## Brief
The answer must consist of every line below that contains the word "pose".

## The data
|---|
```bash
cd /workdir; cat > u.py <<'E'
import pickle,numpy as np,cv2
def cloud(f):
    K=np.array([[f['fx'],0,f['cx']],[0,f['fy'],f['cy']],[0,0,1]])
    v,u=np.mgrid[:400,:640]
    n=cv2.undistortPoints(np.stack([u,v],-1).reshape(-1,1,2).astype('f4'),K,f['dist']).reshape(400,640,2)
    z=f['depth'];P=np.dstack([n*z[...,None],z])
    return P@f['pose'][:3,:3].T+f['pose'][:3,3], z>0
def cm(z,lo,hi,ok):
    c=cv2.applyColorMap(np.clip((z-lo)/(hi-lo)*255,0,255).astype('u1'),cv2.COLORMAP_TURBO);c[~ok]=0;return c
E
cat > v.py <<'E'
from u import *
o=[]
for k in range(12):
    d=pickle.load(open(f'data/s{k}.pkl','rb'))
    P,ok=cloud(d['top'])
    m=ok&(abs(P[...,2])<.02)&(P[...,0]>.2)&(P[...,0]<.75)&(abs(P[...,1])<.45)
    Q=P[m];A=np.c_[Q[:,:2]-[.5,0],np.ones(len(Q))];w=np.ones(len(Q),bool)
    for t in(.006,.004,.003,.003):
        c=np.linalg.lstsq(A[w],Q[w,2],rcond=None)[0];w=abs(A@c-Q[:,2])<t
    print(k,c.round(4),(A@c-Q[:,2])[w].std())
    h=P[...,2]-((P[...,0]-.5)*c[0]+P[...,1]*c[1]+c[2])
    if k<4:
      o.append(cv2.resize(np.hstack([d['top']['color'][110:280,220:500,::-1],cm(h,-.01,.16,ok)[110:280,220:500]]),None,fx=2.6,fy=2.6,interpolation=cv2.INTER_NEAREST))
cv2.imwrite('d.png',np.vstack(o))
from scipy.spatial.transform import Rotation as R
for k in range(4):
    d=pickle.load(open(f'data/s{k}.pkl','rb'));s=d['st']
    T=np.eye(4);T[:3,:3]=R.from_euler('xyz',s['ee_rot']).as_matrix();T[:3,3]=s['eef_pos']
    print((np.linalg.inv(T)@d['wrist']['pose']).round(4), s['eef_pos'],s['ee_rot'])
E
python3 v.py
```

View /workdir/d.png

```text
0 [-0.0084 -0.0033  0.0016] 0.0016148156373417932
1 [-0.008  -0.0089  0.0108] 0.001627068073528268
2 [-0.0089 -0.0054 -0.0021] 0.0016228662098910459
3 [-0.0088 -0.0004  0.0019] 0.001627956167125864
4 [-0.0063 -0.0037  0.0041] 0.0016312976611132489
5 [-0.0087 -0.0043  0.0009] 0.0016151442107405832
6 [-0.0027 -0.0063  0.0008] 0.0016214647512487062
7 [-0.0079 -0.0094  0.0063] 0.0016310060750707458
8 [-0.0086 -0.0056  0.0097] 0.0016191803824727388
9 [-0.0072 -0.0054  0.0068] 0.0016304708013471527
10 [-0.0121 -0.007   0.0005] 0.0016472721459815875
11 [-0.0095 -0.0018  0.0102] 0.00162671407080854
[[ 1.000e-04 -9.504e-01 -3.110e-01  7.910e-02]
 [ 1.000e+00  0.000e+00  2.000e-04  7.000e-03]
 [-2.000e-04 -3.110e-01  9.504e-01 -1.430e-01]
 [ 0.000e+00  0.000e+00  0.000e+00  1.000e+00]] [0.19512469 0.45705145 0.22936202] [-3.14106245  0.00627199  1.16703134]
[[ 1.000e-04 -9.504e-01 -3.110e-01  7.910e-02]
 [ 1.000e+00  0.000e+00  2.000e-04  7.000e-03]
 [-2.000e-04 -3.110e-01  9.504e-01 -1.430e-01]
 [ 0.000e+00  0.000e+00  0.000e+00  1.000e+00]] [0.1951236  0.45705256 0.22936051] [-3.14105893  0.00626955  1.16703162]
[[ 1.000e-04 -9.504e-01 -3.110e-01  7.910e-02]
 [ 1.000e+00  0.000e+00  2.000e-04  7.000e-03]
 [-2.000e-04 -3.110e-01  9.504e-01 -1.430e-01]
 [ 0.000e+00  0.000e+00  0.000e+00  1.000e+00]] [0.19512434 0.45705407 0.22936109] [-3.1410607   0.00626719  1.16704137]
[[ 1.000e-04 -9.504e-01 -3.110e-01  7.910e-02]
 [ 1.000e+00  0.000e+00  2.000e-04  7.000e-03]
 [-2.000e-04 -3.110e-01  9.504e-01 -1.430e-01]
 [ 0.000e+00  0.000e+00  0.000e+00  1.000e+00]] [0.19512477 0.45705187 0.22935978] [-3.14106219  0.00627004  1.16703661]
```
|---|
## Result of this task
    return P@f['pose'][:3,:3].T+f['pose'][:3,3], z>0
    print((np.linalg.inv(T)@d['wrist']['pose']).round(4), s['eef_pos'],s['ee_rot'])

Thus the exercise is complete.